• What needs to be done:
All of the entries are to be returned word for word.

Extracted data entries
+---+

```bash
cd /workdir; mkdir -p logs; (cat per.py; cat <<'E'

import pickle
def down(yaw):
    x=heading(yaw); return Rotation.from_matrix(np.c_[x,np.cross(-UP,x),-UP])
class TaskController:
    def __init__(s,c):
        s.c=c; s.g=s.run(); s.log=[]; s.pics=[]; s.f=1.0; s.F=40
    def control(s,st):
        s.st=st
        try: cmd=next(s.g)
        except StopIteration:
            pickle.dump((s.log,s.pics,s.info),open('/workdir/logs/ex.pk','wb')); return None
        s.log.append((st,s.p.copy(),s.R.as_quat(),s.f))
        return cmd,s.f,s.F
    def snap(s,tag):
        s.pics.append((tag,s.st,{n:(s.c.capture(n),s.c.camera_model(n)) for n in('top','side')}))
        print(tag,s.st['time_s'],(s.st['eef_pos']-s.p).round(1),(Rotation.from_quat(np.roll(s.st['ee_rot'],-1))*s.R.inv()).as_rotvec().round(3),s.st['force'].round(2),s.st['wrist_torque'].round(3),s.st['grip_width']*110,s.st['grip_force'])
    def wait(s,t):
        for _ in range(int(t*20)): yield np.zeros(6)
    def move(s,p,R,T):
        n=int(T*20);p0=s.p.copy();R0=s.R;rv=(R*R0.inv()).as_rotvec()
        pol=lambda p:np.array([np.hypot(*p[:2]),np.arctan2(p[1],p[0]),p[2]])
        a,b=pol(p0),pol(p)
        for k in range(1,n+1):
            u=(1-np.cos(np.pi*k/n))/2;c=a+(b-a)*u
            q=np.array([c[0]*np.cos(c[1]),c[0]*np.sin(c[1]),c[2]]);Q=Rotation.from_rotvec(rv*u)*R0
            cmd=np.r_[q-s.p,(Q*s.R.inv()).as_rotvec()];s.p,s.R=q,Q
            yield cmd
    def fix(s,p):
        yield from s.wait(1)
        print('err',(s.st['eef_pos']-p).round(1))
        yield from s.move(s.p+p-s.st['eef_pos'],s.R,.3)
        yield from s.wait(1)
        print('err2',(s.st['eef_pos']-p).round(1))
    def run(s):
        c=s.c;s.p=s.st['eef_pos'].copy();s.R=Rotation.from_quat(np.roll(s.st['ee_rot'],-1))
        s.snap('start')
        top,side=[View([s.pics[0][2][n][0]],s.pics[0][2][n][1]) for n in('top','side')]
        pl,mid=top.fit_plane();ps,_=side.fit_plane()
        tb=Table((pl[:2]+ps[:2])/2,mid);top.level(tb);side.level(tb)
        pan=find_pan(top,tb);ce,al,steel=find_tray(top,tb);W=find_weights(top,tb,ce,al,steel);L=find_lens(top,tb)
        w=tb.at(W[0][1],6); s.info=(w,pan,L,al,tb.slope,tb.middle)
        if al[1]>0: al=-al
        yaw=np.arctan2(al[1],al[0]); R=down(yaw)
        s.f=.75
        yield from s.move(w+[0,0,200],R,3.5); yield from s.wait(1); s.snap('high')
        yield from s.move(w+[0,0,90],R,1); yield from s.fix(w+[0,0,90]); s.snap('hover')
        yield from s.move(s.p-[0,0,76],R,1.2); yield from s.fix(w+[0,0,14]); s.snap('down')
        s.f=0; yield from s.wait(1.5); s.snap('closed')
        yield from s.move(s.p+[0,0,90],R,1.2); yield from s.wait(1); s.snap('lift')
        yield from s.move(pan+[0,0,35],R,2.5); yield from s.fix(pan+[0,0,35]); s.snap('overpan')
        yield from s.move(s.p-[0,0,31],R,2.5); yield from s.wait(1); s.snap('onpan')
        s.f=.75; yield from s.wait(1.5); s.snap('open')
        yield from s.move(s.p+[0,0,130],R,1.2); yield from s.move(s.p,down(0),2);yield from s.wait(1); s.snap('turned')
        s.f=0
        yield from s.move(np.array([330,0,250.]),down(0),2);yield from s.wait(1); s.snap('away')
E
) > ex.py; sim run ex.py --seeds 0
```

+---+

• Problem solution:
```bash
cd /workdir; mkdir -p logs; (cat per.py; cat <<'E'

import pickle
def down(yaw):
    x=heading(yaw); return Rotation.from_matrix(np.c_[x,np.cross(-UP,x),-UP])
class TaskController:
    def __init__(s,c):
        s.c=c; s.g=s.run(); s.log=[]; s.pics=[]; s.f=1.0; s.F=40
    def control(s,st):
        s.st=st
        try: cmd=next(s.g)
        except StopIteration:
            pickle.dump((s.log,s.pics,s.info),open('/workdir/logs/ex.pk','wb')); return None
        s.log.append((st,s.p.copy(),s.R.as_quat(),s.f))
        return cmd,s.f,s.F
    def snap(s,tag):
        s.pics.append((tag,s.st,{n:(s.c.capture(n),s.c.camera_model(n)) for n in('top','side')}))
        print(tag,s.st['time_s'],(s.st['eef_pos']-s.p).round(1),(Rotation.from_quat(np.roll(s.st['ee_rot'],-1))*s.R.inv()).as_rotvec().round(3),s.st['force'].round(2),s.st['wrist_torque'].round(3),s.st['grip_width']*110,s.st['grip_force'])
    def wait(s,t):
        for _ in range(int(t*20)): yield np.zeros(6)
    def move(s,p,R,T):
        n=int(T*20);p0=s.p.copy();R0=s.R;rv=(R*R0.inv()).as_rotvec()
        pol=lambda p:np.array([np.hypot(*p[:2]),np.arctan2(p[1],p[0]),p[2]])
        a,b=pol(p0),pol(p)
        for k in range(1,n+1):
            u=(1-np.cos(np.pi*k/n))/2;c=a+(b-a)*u
            q=np.array([c[0]*np.cos(c[1]),c[0]*np.sin(c[1]),c[2]]);Q=Rotation.from_rotvec(rv*u)*R0
            cmd=np.r_[q-s.p,(Q*s.R.inv()).as_rotvec()];s.p,s.R=q,Q
            yield cmd
    def fix(s,p):
        yield from s.wait(1)
        print('err',(s.st['eef_pos']-p).round(1))
        yield from s.move(s.p+p-s.st['eef_pos'],s.R,.3)
        yield from s.wait(1)
        print('err2',(s.st['eef_pos']-p).round(1))
    def run(s):
        c=s.c;s.p=s.st['eef_pos'].copy();s.R=Rotation.from_quat(np.roll(s.st['ee_rot'],-1))
        s.snap('start')
        top,side=[View([s.pics[0][2][n][0]],s.pics[0][2][n][1]) for n in('top','side')]
        pl,mid=top.fit_plane();ps,_=side.fit_plane()
        tb=Table((pl[:2]+ps[:2])/2,mid);top.level(tb);side.level(tb)
        pan=find_pan(top,tb);ce,al,steel=find_tray(top,tb);W=find_weights(top,tb,ce,al,steel);L=find_lens(top,tb)
        w=tb.at(W[0][1],6); s.info=(w,pan,L,al,tb.slope,tb.middle)
        if al[1]>0: al=-al
        yaw=np.arctan2(al[1],al[0]); R=down(yaw)
        s.f=.75
        yield from s.move(w+[0,0,200],R,3.5); yield from s.wait(1); s.snap('high')
        yield from s.move(w+[0,0,90],R,1); yield from s.fix(w+[0,0,90]); s.snap('hover')
        yield from s.move(s.p-[0,0,76],R,1.2); yield from s.fix(w+[0,0,14]); s.snap('down')
        s.f=0; yield from s.wait(1.5); s.snap('closed')
        yield from s.move(s.p+[0,0,90],R,1.2); yield from s.wait(1); s.snap('lift')
        yield from s.move(pan+[0,0,35],R,2.5); yield from s.fix(pan+[0,0,35]); s.snap('overpan')
        yield from s.move(s.p-[0,0,31],R,2.5); yield from s.wait(1); s.snap('onpan')
        s.f=.75; yield from s.wait(1.5); s.snap('open')
        yield from s.move(s.p+[0,0,130],R,1.2); yield from s.move(s.p,down(0),2);yield from s.wait(1); s.snap('turned')
        s.f=0
        yield from s.move(np.array([330,0,250.]),down(0),2);yield from s.wait(1); s.snap('away')
E
) > ex.py; sim run ex.py --seeds 0
```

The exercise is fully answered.